I was trying to understand the solution to a problem I was doing, but the math is confusing me rather than the physics. In the last row of calculations, why does the sin change to a cos, and the d/dx change to what it is. I recognize that n(pi)/L is the first derivative of the inside function for the trig functions, but don't understand how it got there.
In the next -to-last line, there is a ##\frac{\partial}{\partial x}## operator. They're taking the partial derivative of what's to the right, with respect to x.
Oaxaca said:
Thank you for any help and sorry in advance if I posted this in the wrong section, I'm not positive what section this would fall under.
 
Mark44 said:
In the next -to-last line, there is a ##\frac{\partial}{\partial x}## operator. They're taking the partial derivative of what's to the right, with respect to x.

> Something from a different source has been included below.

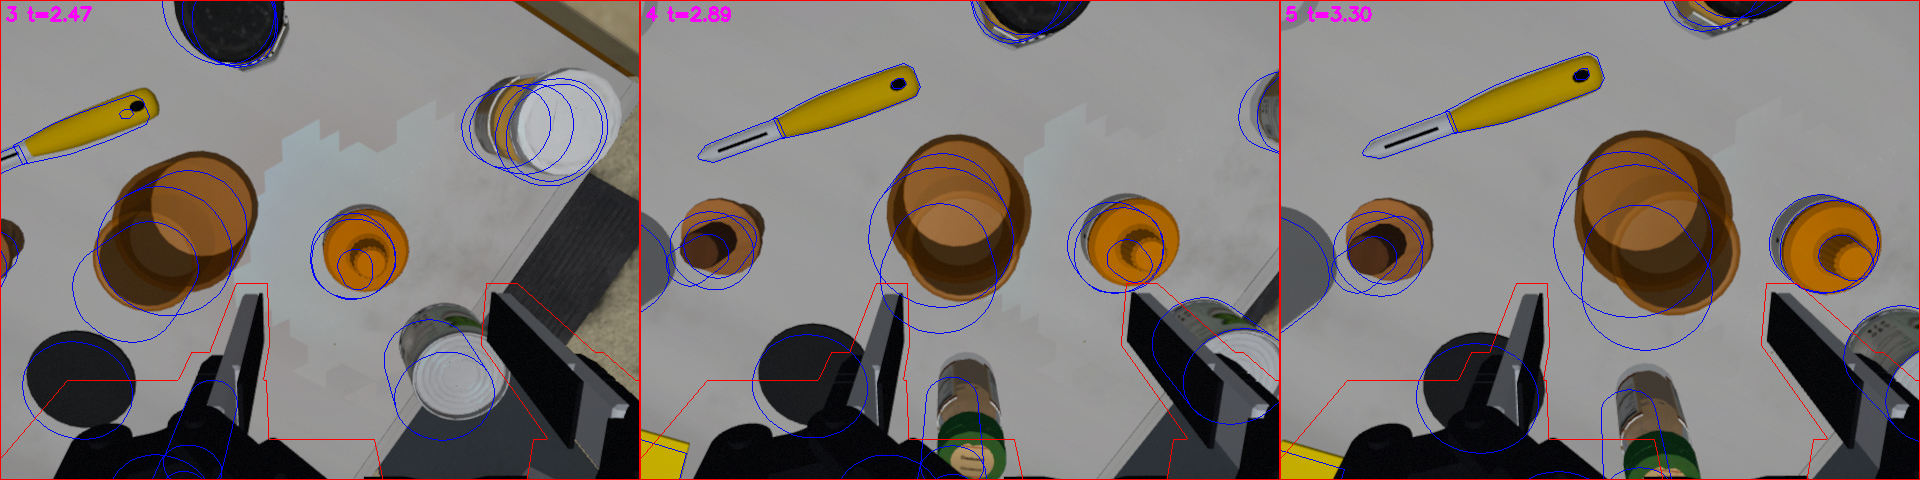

That makes a lot more sense, I didn't realize that the partial would act as an operator for the proceeding sin. However, how do you choose what to apply the operator to? Is that always the order of the formula?
 
Oaxaca said:
That makes a lot more sense, I didn't realize that the partial would act as an operator for the proceeding sin. However, how do you choose what to apply the operator to? Is that always the order of the formula?
The operator should be applied to the following factor, not the preceding one. The way this is written is a bit confusing to me. An improvement, I believe, would be
$$\frac{\partial}{\partial x}(\sqrt{\frac 2 L} \sin(\frac{n\pi x}{L})$$
IOW, without that ) immediately following the partial derivative.
 
Mark44 said:
The operator should be applied to the following factor, not the preceding one. The way this is written is a bit confusing to me. An improvement, I believe, would be
$$\frac{\partial}{\partial x}(\sqrt{\frac 2 L} \sin(\frac{n\pi x}{L})$$
IOW, without that ) immediately following the partial derivative.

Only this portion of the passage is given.